State v. Van Cleave

OPINION

APODACA, Judge.

{1} Defendant was convicted of possession with intent to distribute methamphetamine and possession of drug paraphernalia. He appeals from the denial of his motion to suppress evidence seized from his automobile by United States Border Patrol agents. Defendant raised various issues on appeal, which, for purposes of our disposition, we have consolidated as three issues: (1) his consent to “inspect” the trunk of his vehicle was not voluntary; (2) even if his consent was voluntary, the use of a dog sniff to “search” the trunk exceeded the scope of consent; and (3) exigent circumstances did not exist to justify the warrantless search. We hold that, even assuming Defendant’s consent was voluntary, the consent did not extend to the use of a dog sniff to search his open trunk. We therefore reverse. Because of our disposition, we need not address Defendant’s remaining issues.

I. FACTUAL AND PROCEDURAL BACKGROUND

{2} Early on the morning of December 10, 1996, Defendant approached the United States Border Patrol fixed checkpoint at Orogrande, New Mexico. Agent James Stack, working the primary checkpoint area, did not recognize Defendant as one of the regular commuters who normally pass through the checkpoint at this early hour. The agent inquired of Defendant’s citizenship.

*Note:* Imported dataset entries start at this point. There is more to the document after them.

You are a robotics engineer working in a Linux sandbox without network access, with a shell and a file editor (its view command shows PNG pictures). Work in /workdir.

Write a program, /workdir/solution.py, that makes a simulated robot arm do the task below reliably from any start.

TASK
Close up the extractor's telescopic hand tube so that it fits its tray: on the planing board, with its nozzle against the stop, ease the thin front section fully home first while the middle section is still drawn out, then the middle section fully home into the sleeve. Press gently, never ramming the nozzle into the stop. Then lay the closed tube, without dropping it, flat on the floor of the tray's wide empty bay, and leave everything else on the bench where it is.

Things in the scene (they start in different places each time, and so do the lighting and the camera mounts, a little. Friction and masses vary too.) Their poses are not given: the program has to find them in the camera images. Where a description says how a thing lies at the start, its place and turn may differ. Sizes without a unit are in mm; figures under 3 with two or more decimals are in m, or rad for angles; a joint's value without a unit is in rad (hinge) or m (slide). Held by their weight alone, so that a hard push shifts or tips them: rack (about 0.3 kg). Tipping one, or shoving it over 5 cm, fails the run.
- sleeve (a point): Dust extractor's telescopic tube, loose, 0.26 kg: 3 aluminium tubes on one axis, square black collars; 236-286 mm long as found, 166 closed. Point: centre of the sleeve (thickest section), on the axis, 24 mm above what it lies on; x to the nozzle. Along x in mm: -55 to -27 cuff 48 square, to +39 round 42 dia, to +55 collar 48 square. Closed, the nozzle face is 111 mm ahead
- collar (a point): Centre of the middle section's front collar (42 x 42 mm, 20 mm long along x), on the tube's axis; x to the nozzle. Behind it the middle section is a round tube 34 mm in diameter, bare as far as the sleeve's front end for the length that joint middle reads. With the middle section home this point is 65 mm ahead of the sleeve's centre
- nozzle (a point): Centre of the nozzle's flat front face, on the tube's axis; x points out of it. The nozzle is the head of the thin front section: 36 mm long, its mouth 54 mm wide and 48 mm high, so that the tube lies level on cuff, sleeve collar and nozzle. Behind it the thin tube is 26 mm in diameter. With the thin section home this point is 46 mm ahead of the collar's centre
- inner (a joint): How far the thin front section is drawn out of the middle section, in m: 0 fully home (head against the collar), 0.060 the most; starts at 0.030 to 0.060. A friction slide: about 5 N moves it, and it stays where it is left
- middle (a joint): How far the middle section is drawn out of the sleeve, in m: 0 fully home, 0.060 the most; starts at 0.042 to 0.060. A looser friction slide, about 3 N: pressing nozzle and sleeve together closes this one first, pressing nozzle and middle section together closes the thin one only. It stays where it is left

Defendant responded that he was a U.S. citizen. The agent then asked where Defendant was coming from. Defendant replied he was going to visit his grandparents in Alamogordo and then continuing to Grants for work. Agent Stack found Defendant’s response “peculiar” since the agent had not inquired of Defendant’s destination but rather his starting point. The agent again asked Defendant where he was traveling from, and Defendant answered that he had spent two days visiting a friend in Chaparral, New Mexico.

{3} Seeing no overnight bag in the car, Agent Stack asked Defendant if he was carrying any luggage. Defendant responded that he had none. Noticing that the ignition key was on a yellow tag, which Agent Stack believed was normally used by automobile dealerships, the agent asked if the vehicle belonged to Defendant. Defendant replied that it belonged to his friend, Buck, but was uncertain about Buck’s last name. The agent then requested the registration or title documents for the vehicle. While Defendant was searching through some papers above the visor, the agent observed Defendant “intensely” examining a piece of paper that was titled “Denver Institute of Technology-Enrollment Form.” At this time, the agent noticed that Defendant’s hands were shaking and that his chest was rising rapidly, indicating nervousness. Defendant was unable to produce any documents for the vehicle. Upon request, Defendant produced a two-month old driver’s license with a home address in Alamogordo.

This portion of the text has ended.